Standards bodies are defining the data
collection, which is a good thing and could keep costs down. Discovering
switches, the ports and E-line/E-Lan services configured in the switch
can be made available in an inventory list view. Logical elements like
services, UNIs, endpoints and profiles can also be captured by a
discovery filter. These objects can be seen both under a network
database list view and a Carrier Ethernet physical map. However, scale,
high availability and the integration story is cloudy and can ultimately
drive the costs up. Developing to a complex integration standard costs
money. The end goal really is to enable informed, proactive management
and swift problem resolution that effectively runs their operations.
To overcome the management challenge, we (and others) have
pre-built object models to support standards-based equipment and extend
the object model, which can be mapped to support various equipment.
There can be better control over networks with flow-through
automation, real-time QoS performance and bandwidth monitoring that
accelerates time-to-market and ensures customer Service Level Agreements
(SLAs) via standards.
Performance monitoring and health checking can be real-time or
historical on service and can go down to a port, EVC utilization or
transmission errors, and perform QoS thresholds and KPIs. For fault, you
can use RFC2544FdAlarm and RFC2544JitterAlarm that can are parsed and
correlated into meaningful actionable alarms. Class-of-service flows can
allow for testing of throughput, latency and jitter. The network can be
engineered for different traffic priorities.
Configuration, activation and monitoring of RFC2544 tests as well
as threshold definitions and notification reception can be supported.
Provisioning the Ethernet services and OAM profiles can be accomplished
via a user interface. Logical elements like services, endpoints, UNIs,
NNIs, and ports can be added. Various profiles like bandwidth profile,
performance profile, an RFC2544 profile and CFM profile can be added and
the same can be associated to endpoints of a service.

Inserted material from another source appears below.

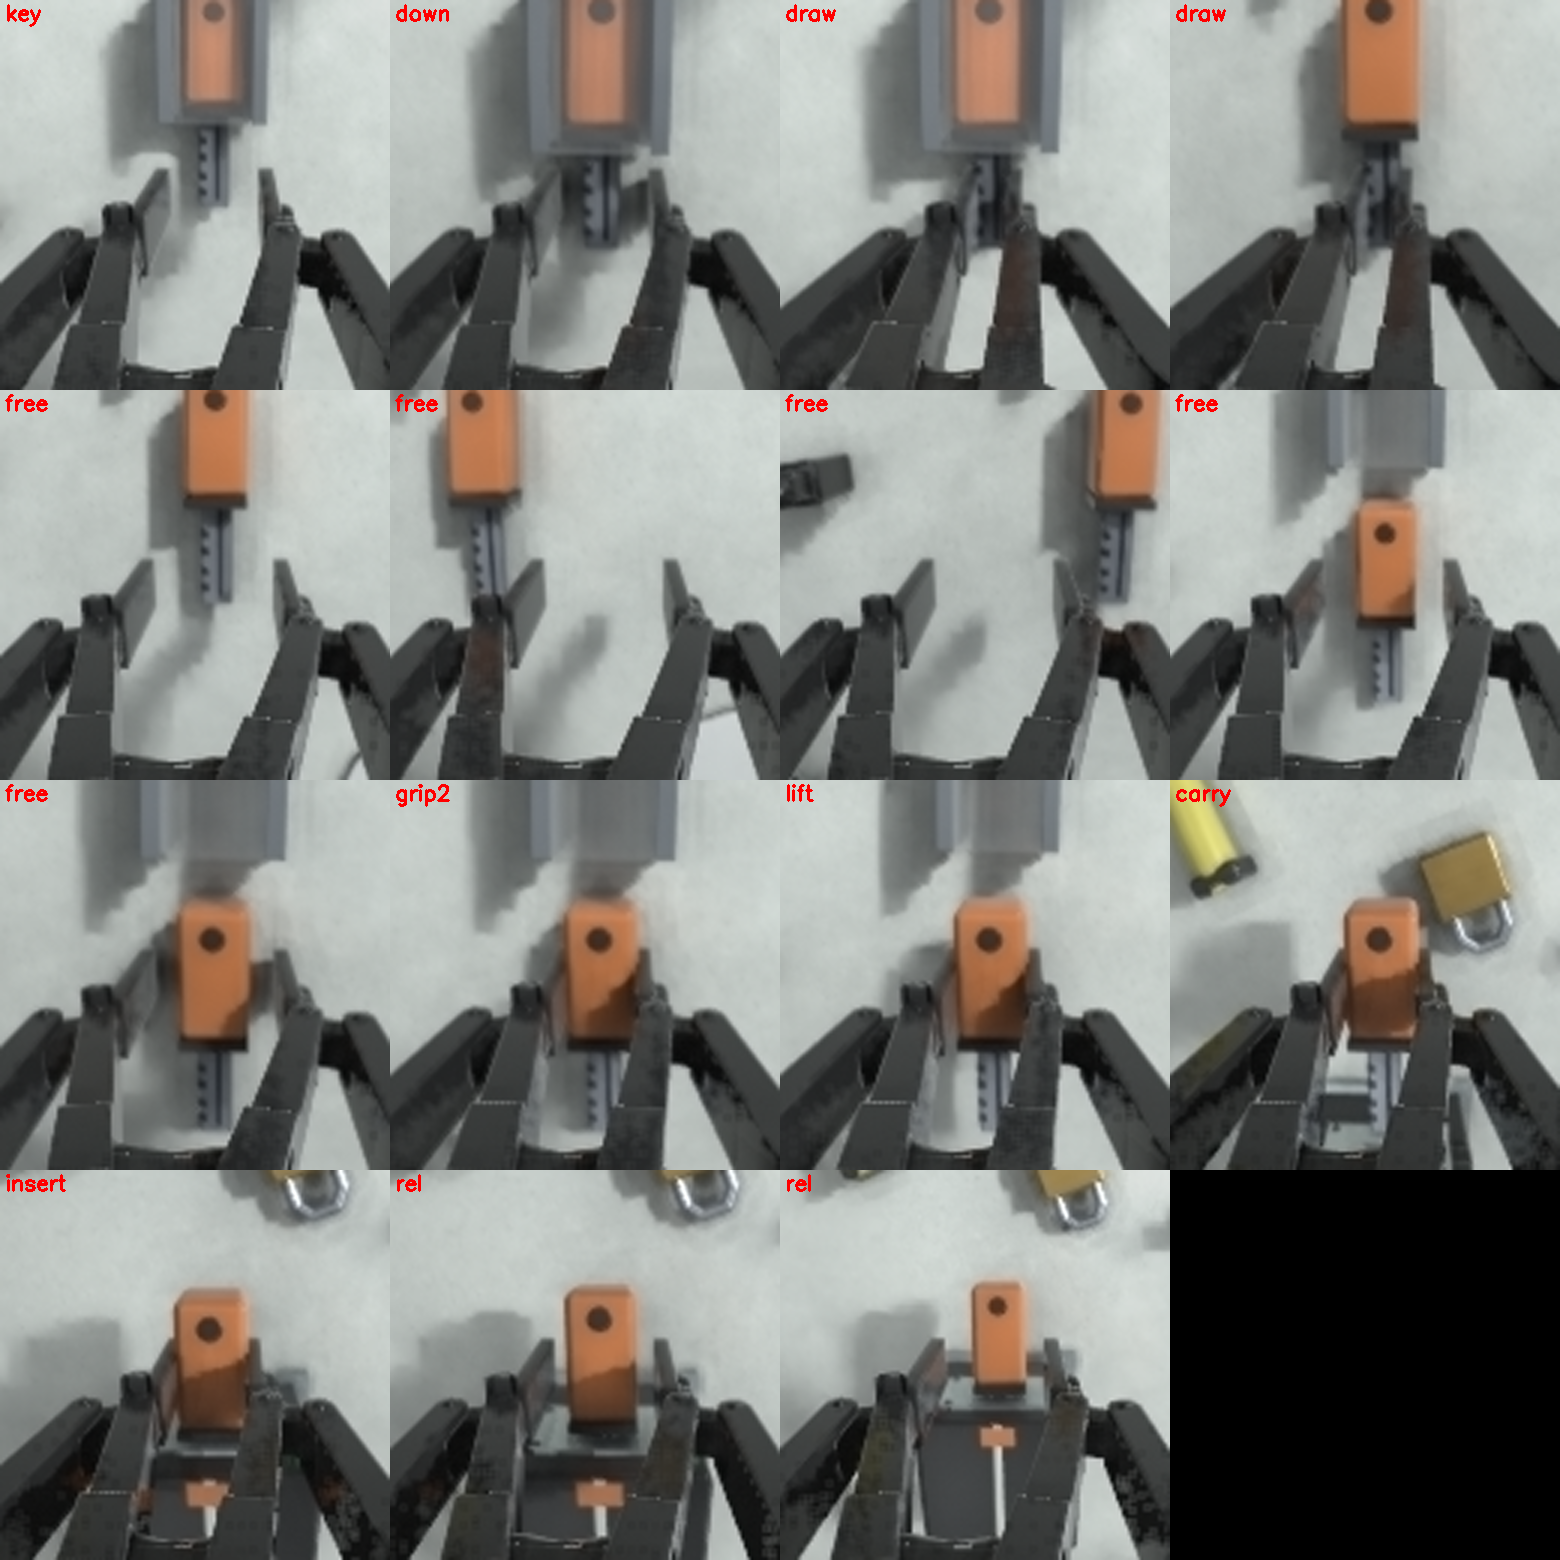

The scaling challenge is always present and if architected
correctly, management systems can scale to very large sizes. One way to
accommodate scale is to use multi-threading data collection in a
distributed hardware environment or virtual machines. This distributed
data collection can roll up to a centralized backend to handle the
correlation business logic, performance KPIs and reporting across the
network.
High availability can be accomplished by hardening the OS and
providing standby hardware and using database replication techniques (a
topic for a future blog).
Lastly, system integration between management systems and OSS and
BSS systems need not be expensive and standards bodies can tend to go
overboard. Technologies can be accomplished using the cloud model by
publishing an SOAP or REST API and using accepted industry protocols,
which will keep costs down. The technology exists today — use it.